Updated standard to be published
Representatives of the University of Massachusetts, DNV GL and Dong Energy have described the development of an updated standard for bottom-fixed foundations. They explained that the International Electrotechnical Commission standard for bottom-fixed offshore wind turbine design (IEC 61400-3) has been significantly updated to reflect advances in offshore wind turbine technology since the standard was first published in 2009. To increase international applicability of the standard, more guidance was provided on ice loading of wind turbine structures and new guidance added on the prediction of tropical cyclone loading. Additionally, a number of changes were made to the standard to align it more closely to the latest updates to the IEC standard for onshore wind turbine design 61400-1.

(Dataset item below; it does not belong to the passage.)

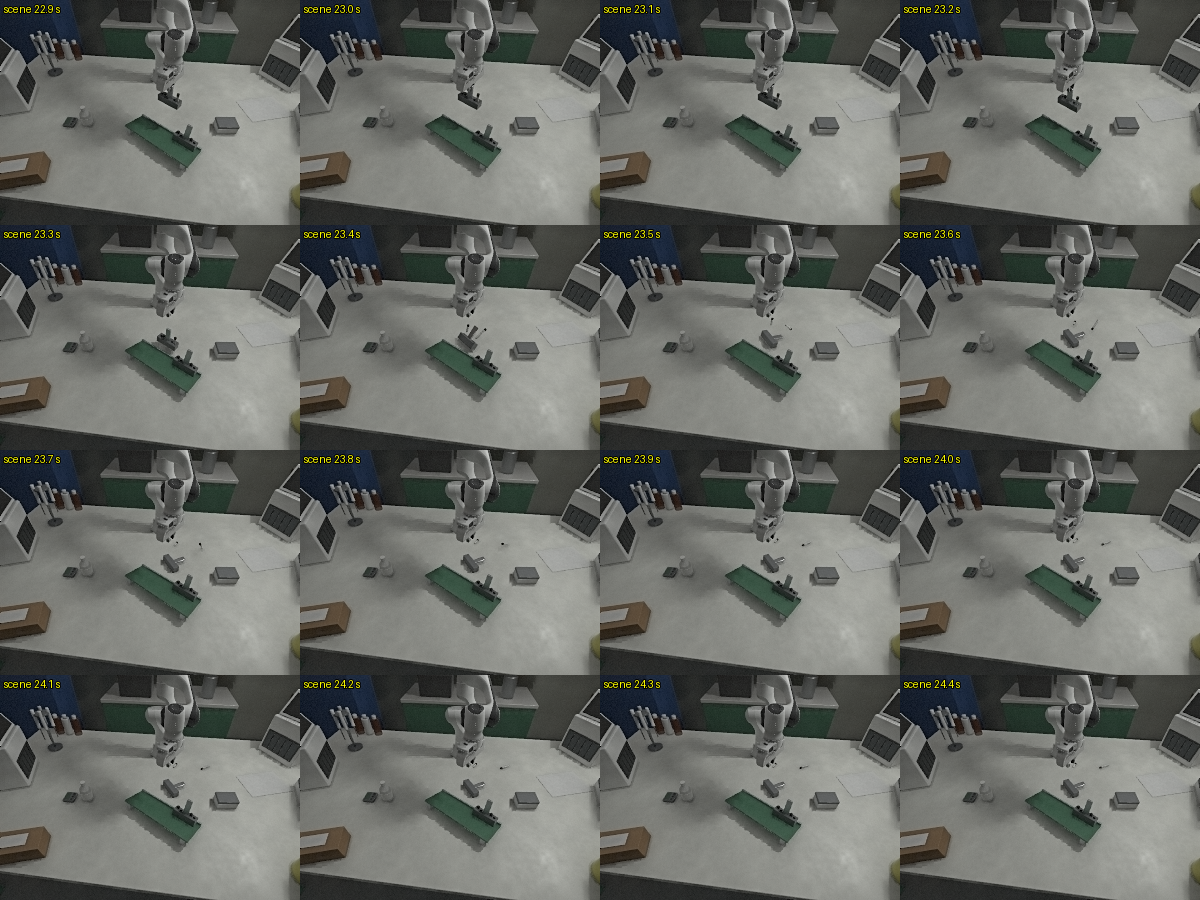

A review of the standard was carried out by a team of 40 international experts from industry, academia and certification bodies. Ten meetings of the maintenance team were held over a period of four years, at which the requirements of the standard were discussed, the work of subgroups was presented and updates to the final text of the standard were agreed.
The starting point for the work of the maintenance team was a set of recommendations from IEC TC88 national committees following review of edition 1 of the IEC 61400-1 standard. Members of the maintenance team added their own experiences of using the first edition of the standard and suggestions for improvement. A committee draft for voting was circulated to national committees in 2017.
Significant updates include simplifications to the design load case specifications to make the standard simpler to apply, a greater focus on the assessment of site-specific environmental conditions, additional guidance on ice loading of offshore wind turbines and their support structures and new guidance on extreme loads that result from tropical cyclone events. The standard has also been aligned with the latest updates to the onshore wind turbine design standard IEC 61400-1.
“Edition 2 of IEC 61400-3 contains significant updates that embody the latest best practices of the offshore wind industry and make the standard easier to apply,” they explained, noting that edition 2 of IEC 61400-3 will be reviewed by national committees in 2017 and is expected to be published later this year. A separate technical specification for the design of floating offshore wind turbines is also expected to be issued in 2017.